En tijdens de eurocrisis zijn de bevoegdheden van bank, commissie en eurogroep opgerekt met behulp van de macht van nachtmerries die politici en eurocraten gebruikten om uitzonderingstoestanden te creëren waarin beginselen van democratie en rechtsstatelijkheid met voeten konden worden getreden. Van het kaliber ‘als de euro valt, valt Europa’. Het had zo uit Politieke theologie van de nazistische jurist Carl Schmitt kunnen komen.

En nu is daar dan Mario Draghi, die op 26 juli 2012, midden in de eurocrisis, de Europese Centrale Bank (ECB) vrijwel in zijn eentje een compleet ander mandaat gaf: niet langer sturen op het inflatiepeil in de hele eurozone, maar alleen nog sturen op de opslag op Zuid-Europese obligaties boven Duitse om ervoor te zorgen dat Spanje, Italië en Frankrijk niet Griekenland achterna gingen. Daarmee kwam in één klap een einde aan de politieke neutraliteit van de ECB, kwam de bank in politiek vaarwater en werden de periodieke vergaderingen van de Governing Council van de ECB steeds meer politieke vergaderingen.

Met zijn steun voor Macrons plan maakte Draghi het heel bont

Met een steeds luider wordende aanval op de onafhankelijkheid van de bank als logisch gevolg: wie beslissingen neemt die goed zijn voor sommigen (zuidelijke lidstaten) en slecht voor anderen (noordelijke), bedrijft politiek en dient zich dus democratisch te verantwoorden. Geen wonder dat Duitse kranten de laatste maanden de aanval op Draghi hebben geopend, dat Klaas Knot en zijn Duitse collega Jens Weidmann publiekelijk hun afkeer van het monetaire beleid van de ECB hebben geuit, en dat vorige week tijdens een hoorzitting van de Commissie Financiën van de Tweede Kamer meerdere sprekers pleitten voor meer politieke controle over de ECB.

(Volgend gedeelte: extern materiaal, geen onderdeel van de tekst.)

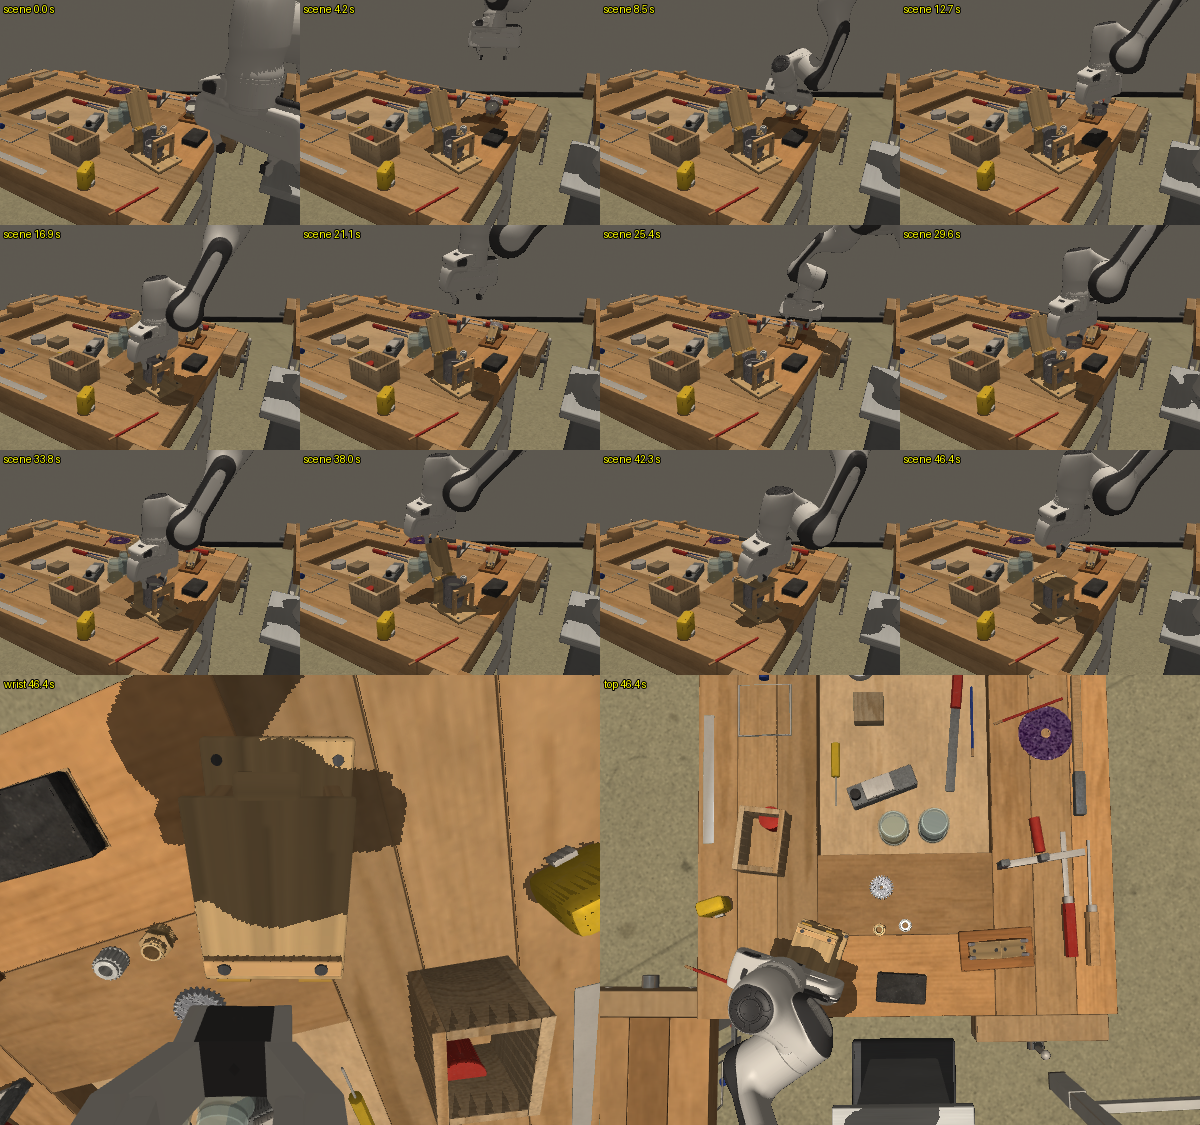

In een groot afscheidsinterview dat Draghi deze week aan Financial Times gaf, ging hij nog een stap verder: hij stelde onomwonden dat hij de strijd met de eurosceptici had gewonnen. Eerst tijdens de Griekse crisis, en daarna tijdens de laatste Europese Parlementsverkiezingen. Het is om twee redenen een dubieuze en dus politieke uitspraak. Ten eerste omdat de Griekse crisis nog lang niet ten einde is: het land bevindt zich tien jaar later nog altijd in een diepe depressie. Het enige wat zich heeft hersteld zijn de overheidsfinanciën; daarvoor hebben burgers gebloed. Ten tweede omdat de verkiezingen van mei helemaal niet een eenduidig mandaat voor de status quo opleverden. Zowel de christendemocraten als de sociaaldemocraten werden weggevaagd, terwijl uitdagers als de groenen en de populisten wonnen.

Maar het bontst maakte Draghi het met zijn steun voor een van die onvoldragen plannetjes van Emmanuel Macron: om de eurozone een eigen belastingbron te geven en daarmee een eigen begroting die kan worden gebruikt om de economie van de eurozone te stimuleren. Het oogt logisch en technocratisch, maar legt in feite de bijl aan de fiscale soevereiniteit van de lidstaten. In het Verdrag van Lissabon is belastingheffing een nationale bevoegdheid, wat elke lidstaat een veto geeft in onderhandelingen over Europese belastingen. Uitspraken als die van Draghi die alleen zijn gebaseerd op functionele noodzakelijkheden en luchtigjes over politieke onmogelijkheden heen stappen, zijn geheel in de geest van Monnet.

Met democratie heeft het niets te maken, met dictatuur des te meer.